Per quanto riguarda i carabinieri del NOE, l’attività è stata avviata nel maggio 2018 a seguito del sequestro di un autotreno, che aveva effettuato uno scarico illecito di rifiuti nella campagna di Lombardore (provincia di Torino), operato dei carabinieri della Stazione di Leinì e del gruppo carabinieri forestali di Torino a cui si è affiancata ad ottobre 2018 i militari del NOE di Torino per lo svolgimento dei conseguenti approfondimenti investigativi.
È stato così individuato un gruppo di faccendieri di Lecce e Taranto i quali, ognuno con un proprio ruolo, creando società fittizie dotate di false autorizzazioni, offrivano siti inesistenti per lo smaltimento di rifiuti per il tramite di una società di intermediazione di rifiuti piemontese, non iscritta all’albo gestori rifiuti.
Iniziavano allora tutta una serie di contatti, monitorati dagli investigatori. Tra questi, intermediari e alcune aziende attive nel trattamento di rifiuti, site nel torinese e nel bresciano, allo scopo di far confluire ingenti quantitativi di rifiuti in alcune località del Leccese del Tarantino.
Le difficoltà organizzative e i rischi nel fare affrontare così lunghi viaggi a rifiuti in una situazione di completa illegalità, hanno fatto ininsorgere contrasti tra gli organizzatori, determinando, così, la scissione del gruppo pugliese con i broker piemontesi.
Il sodalizio pugliese si è poi organizzato per creare un’altra direttrice di traffico, reperendo con successo produttori di rifiuti nell’area ben più accessibile del casertano del reggino.
Su questa nuova direttrice di traffico investigata dai carabinieri, si è sovrapposta una parallela attività della Guardia di Finanza di Taranto.
Dopo i sequestri di rifiuti effettuati dai carabinieri nelle campagne di Lecce e Surbo, la Procura di Torino ha stralciato gli esiti delle investigazioni sul traffico pugliese per trasmetterle alla DDA di Lecce, territorialmente competente.

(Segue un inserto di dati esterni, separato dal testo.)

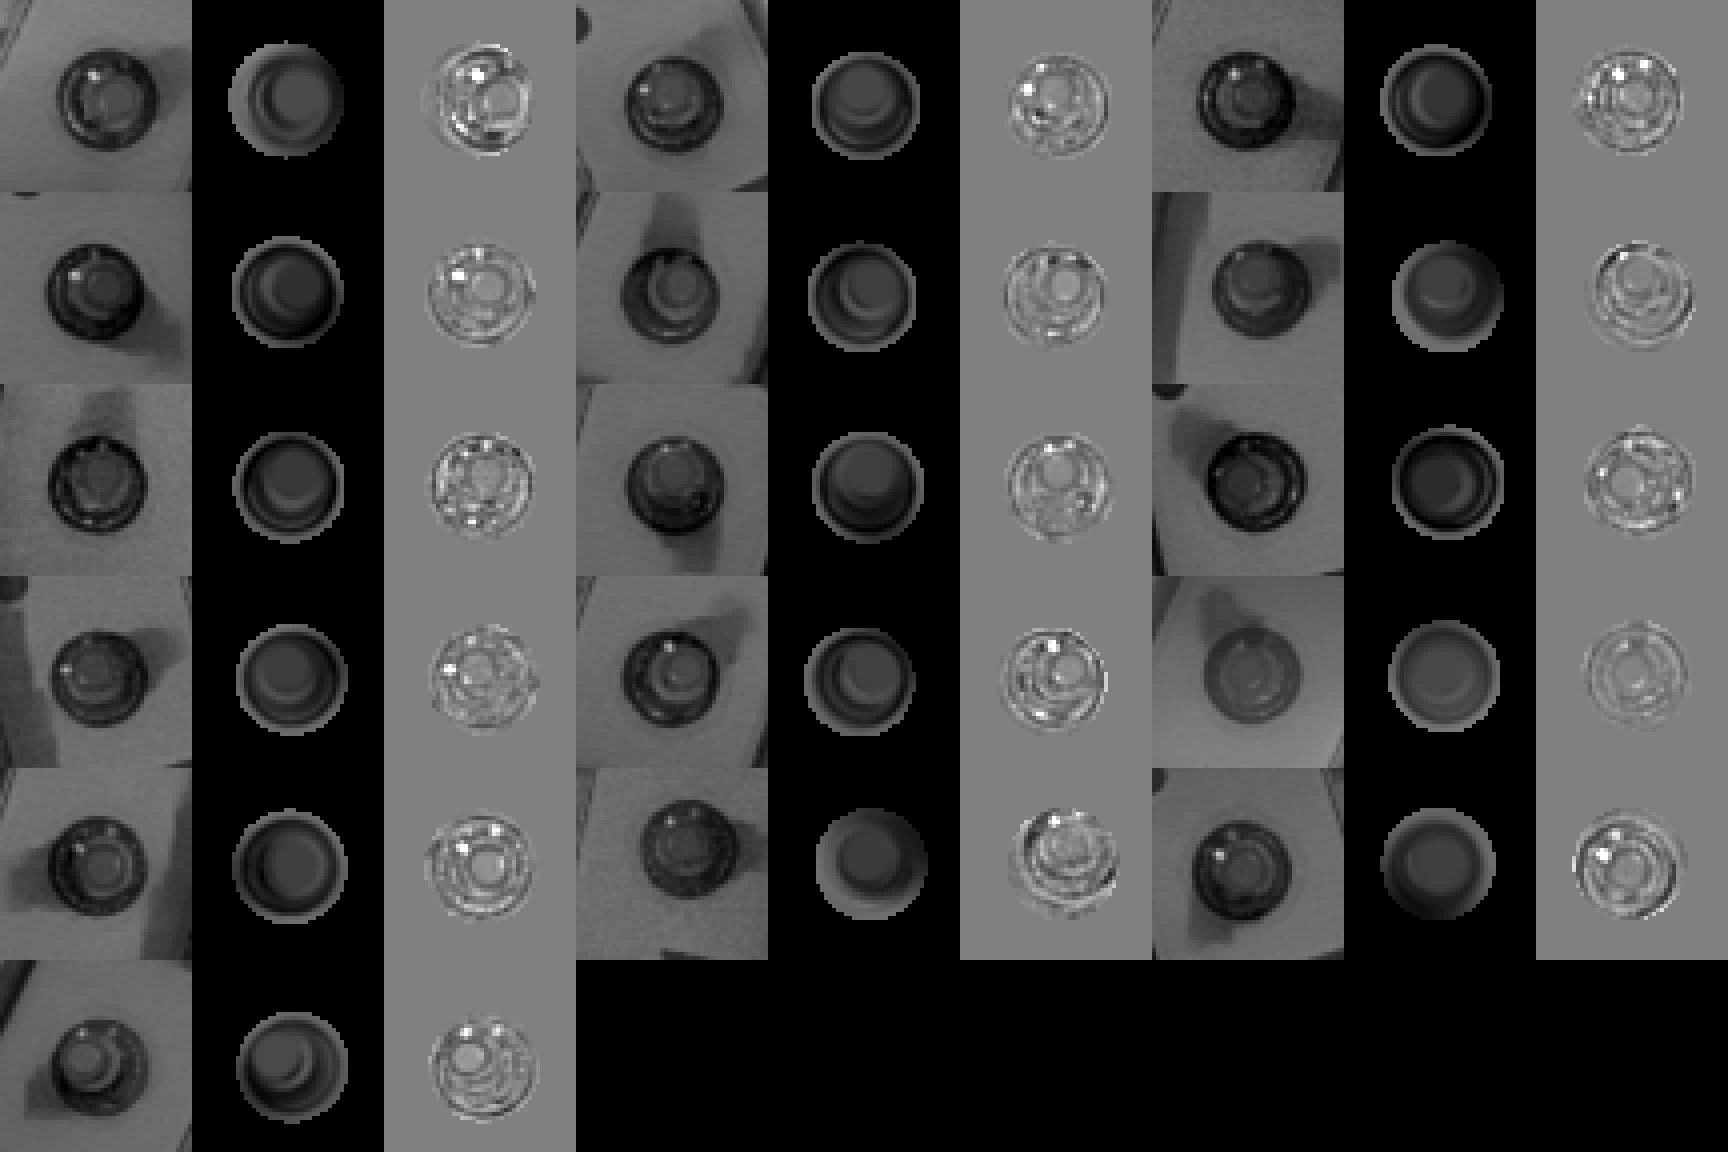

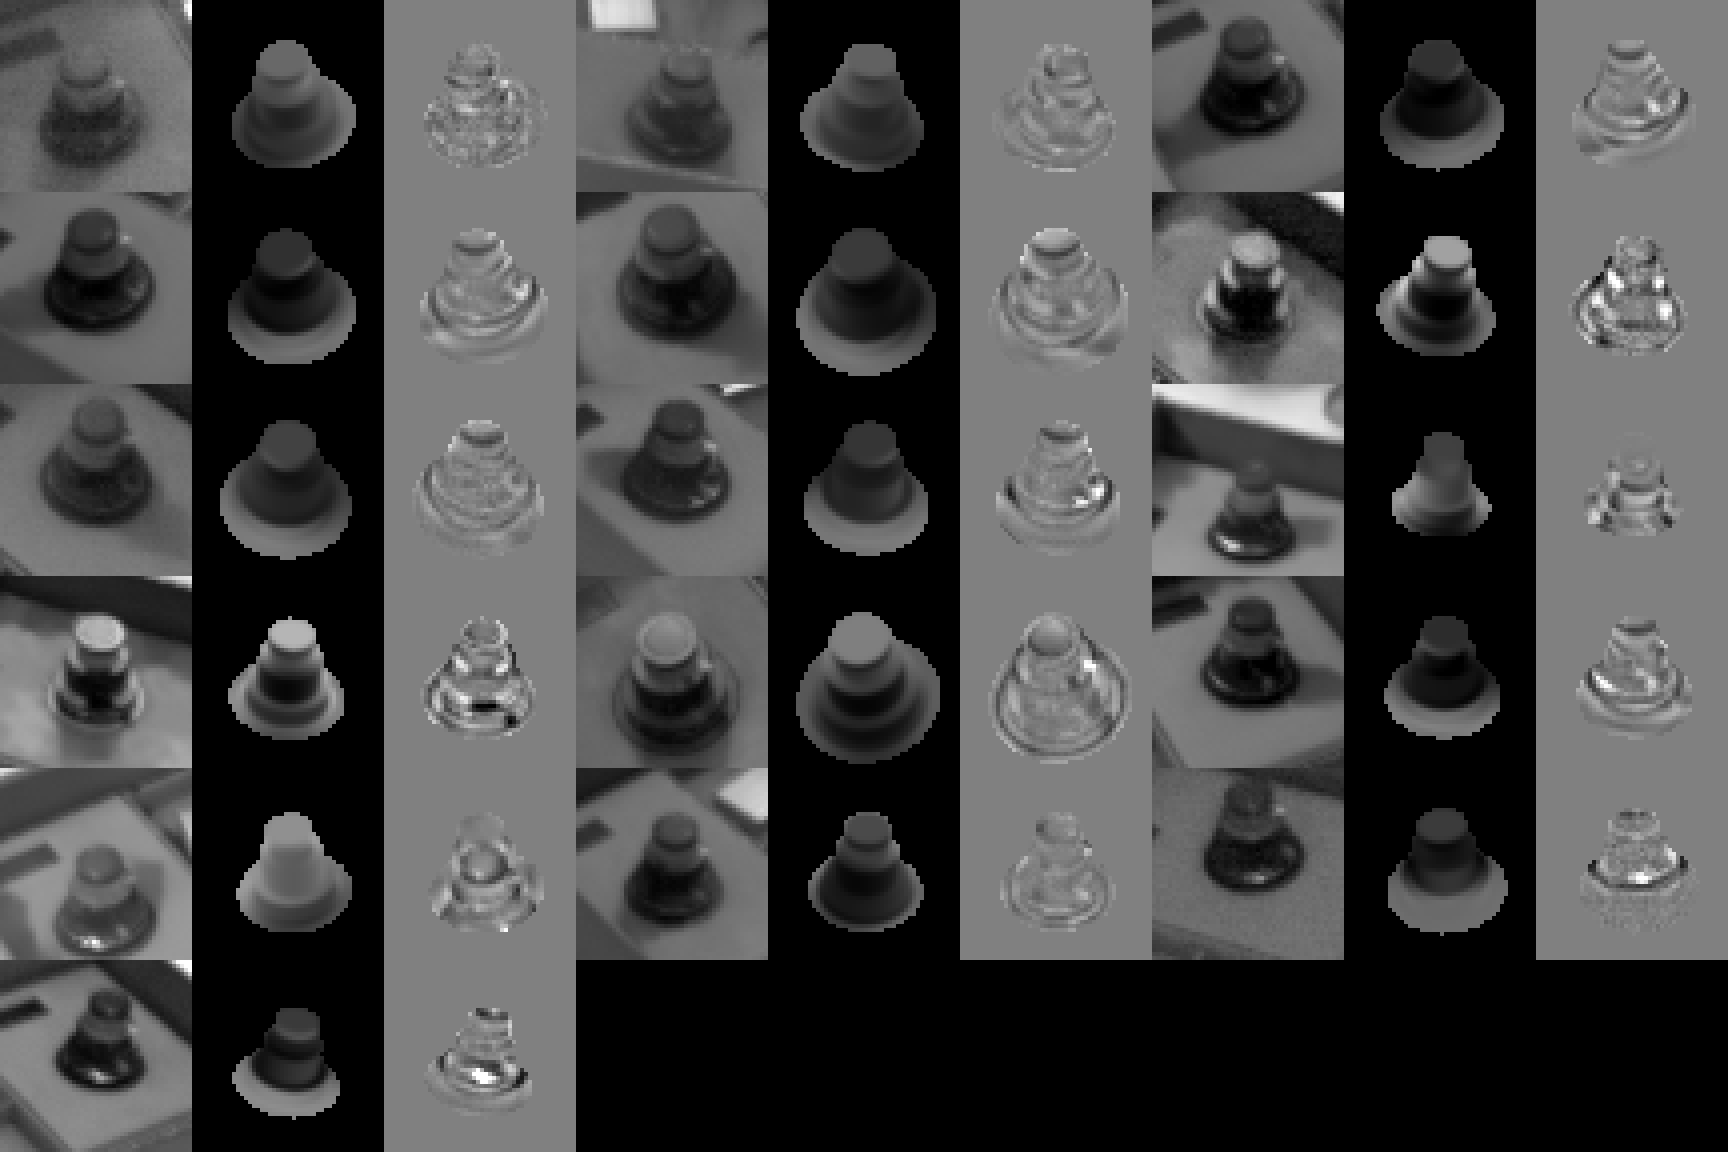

L’Autorità giudiziaria salentina aveva incorso analoghe attività investigative condotte dalla Guardia di Finanza di Taranto che avevano permesso di far emergere un ingente traffico illecito di rifiuti, perpetrato in modo sistemico da un gruppo criminoso operante nel territorio ionico, dedito alla commissione di plurime attività organizzate e finalizzate al traffico illecito di rifiuti e di falsi in autorizzazioni amministrative, attuato mediante la predisposizione di mendaci autorizzazioni ambientali che attestavano in capo a società di comodo, la disponibilità di impianti autorizzati per il trattamento di rifiuti ovvero dei siti abilitati allo stoccaggio degli stessi
Le indagini hanno permesso di ricostruire molteplici operazioni illecite di movimentazione di ingenti quantità di rifiuti, urbani e industriali, anche di tipo pericoloso, aventi origine prevalentemente dalla Campania e dirette per lo svezzamento in Puglia segnatamente in provincia di Lecce e Taranto, dpve venivano smaltiti o previo versamento sul suolo con successivo tombamento, ovvero abbandonati all’interno di capannoni industriali in disuso e successivamente dati alle fiamme.
ENORME DANNO AMBIENTALE
L’attività di indagine svolta ha chiaramente documentato come lo smaltimento illecito di rifiuti abbia generato un danno ambientale di rilevanti proporzioni, essendo state lecitamente smaltite più di 600 tonnellate di rifiuti speciali, anche di tipo pericoloso, generando, altresì, una concorrenza sleale tra le aziende del settore.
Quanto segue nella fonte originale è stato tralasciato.